No Weed Walking Without Helpers

- some resources for weed recognition - in the order of my learning
   First there were books: Or, before that, there was my mother, from whom I learned the names of flowers. And my grandfathers, Gustaf Persson with his hospitable garden (last house before the meadows) and Gustav Ekeblad with his growing collection of wildflowers: HE could even tell us the names of different grasses. So there were footsteps to walk in.
   But the books have been there for a long time as well. As a child and teenager I spent many summer hours with grandfather Gustaf's copy of Ursing's  Svenska Växter (printed in 1945) - fascinated in a bookish way by the keys, playing around with them as a kind of decoding game. That worn old copy is now in my hands. Together with the almost as old copy of Bolin & von Post's  Floran i färg (first published in 1950) Ursing was the resource closest at hand when I started these S-weed walks. I had used the same two books as guides for the compulsory 200 wildflowers to be captured on cards under plastic when I was in the teacher education program back in the 80s.
   I got the Bolin & von Post as a prize at school when I was twelve.
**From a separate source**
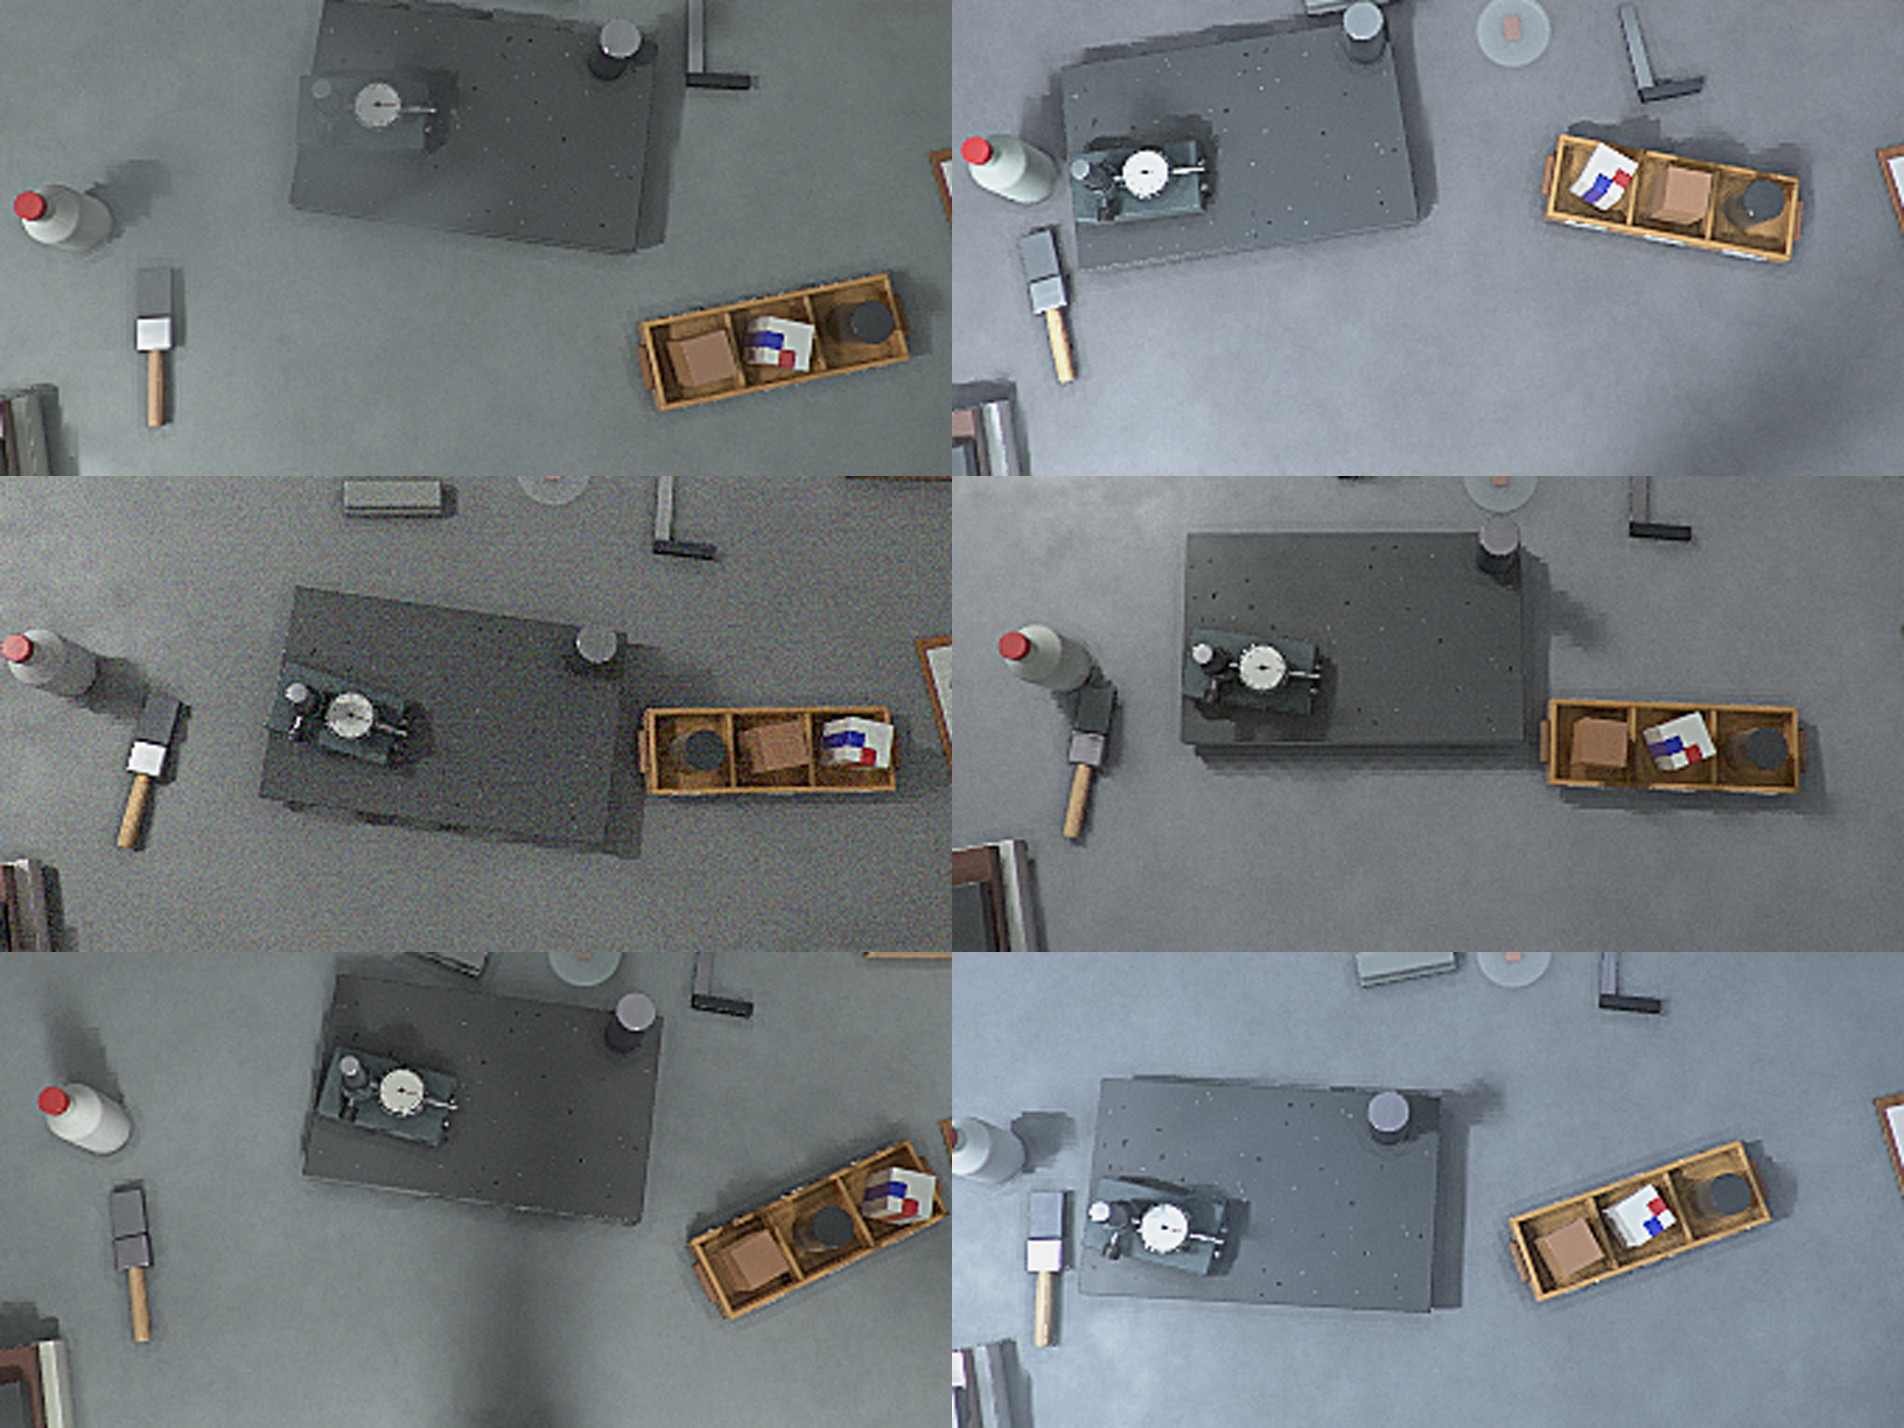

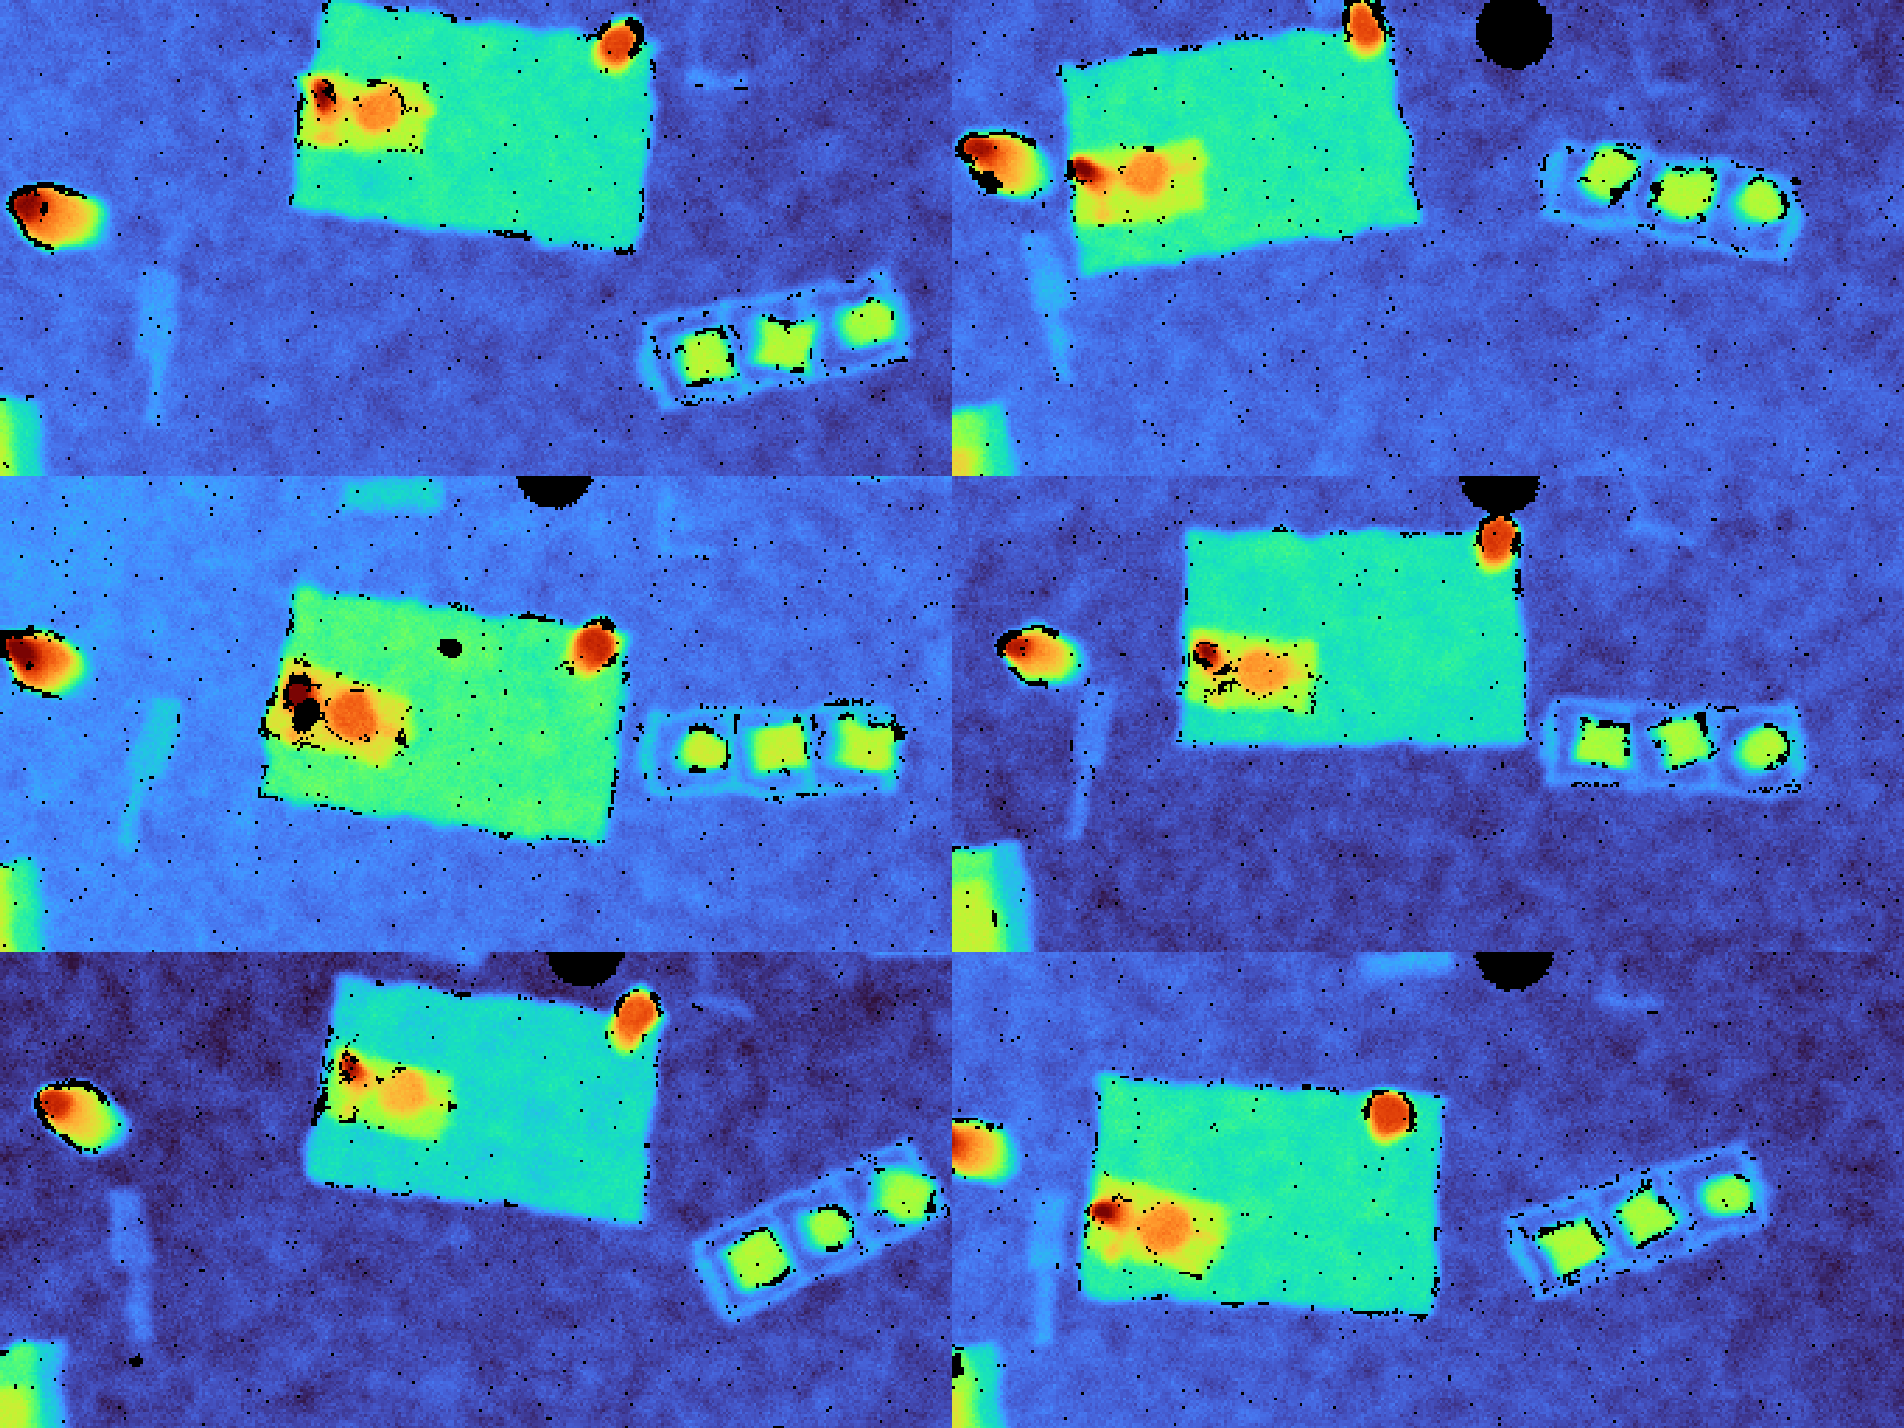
Since it didn't have a key, just pictures and descriptions, I somehow respected it less than grandpa's Ursing at the time. Later as I cultivated more of a practical interest in identifying wild flowers that I had actually SEEN, the crisp drawings were quite useful, for filling in distinctions in the expanding lattice of what I could tell without helpers.
   Then there was the Web: For an online pursuit like the S-weeds it has been natural to also look for identification resources on line. I soon found my way to Den Virtuella Floran at the Swedish Museum of Natural History - an excellent resource for Swedish-speakers, with many useful pointers to distinguishing characteristics between easily confused species. Another set of botanical images of Swedish origin - but now widespread on the Net - is Lindman's Bilder ur Nordens Flora - beautiful illustrations, but often oldfashioned naming practices (it was printed in 1917). These images and texts have been on the Web since 1992, part of the early explorations in Projekt Runeberg. The rest of my Websearching has yielded more randomly visited results. I plan to put some of the links into a list.
   Last but not least there are people: Some five months into the weed walks, a growing sense of too much uncertainty about too many difficult identifications of withered winter weeds told me that books and other canned resources just weren't enough: I needed people. (That might not surprise YOU as much as it surprised me.) As is my preferred way, I consulted the Web and used email - and was lucky to receive a friendly response and some asked-for corrections from Roger Eriksson, researcher and webmaster at the Botanical Institute of Göteborg University. What more, he put me in contact with Botaniska föreningen i Göteborg and its truly remarkable secretary, Erik Ljungstrand.
   Browsing through my site you will notice that I have taken some care to say thanks to people for all sorts of contributions (mostly in electronic form) - and that Erik's name is by far the most commonly occurring in this context. In fact, his name would have been on many more pages - it just started to look too repetitious to mention it as often as warranted. Erik has been, and still is an invaluable resource - he has an incredible eye for botanical detail (in images and in the field) and the most astonishing memory for the relevant facts. Best of all, he seems to enjoy answering my endless questions - and some of the things that I find by surveying my domain so closely have turned out to be rarities to cherish.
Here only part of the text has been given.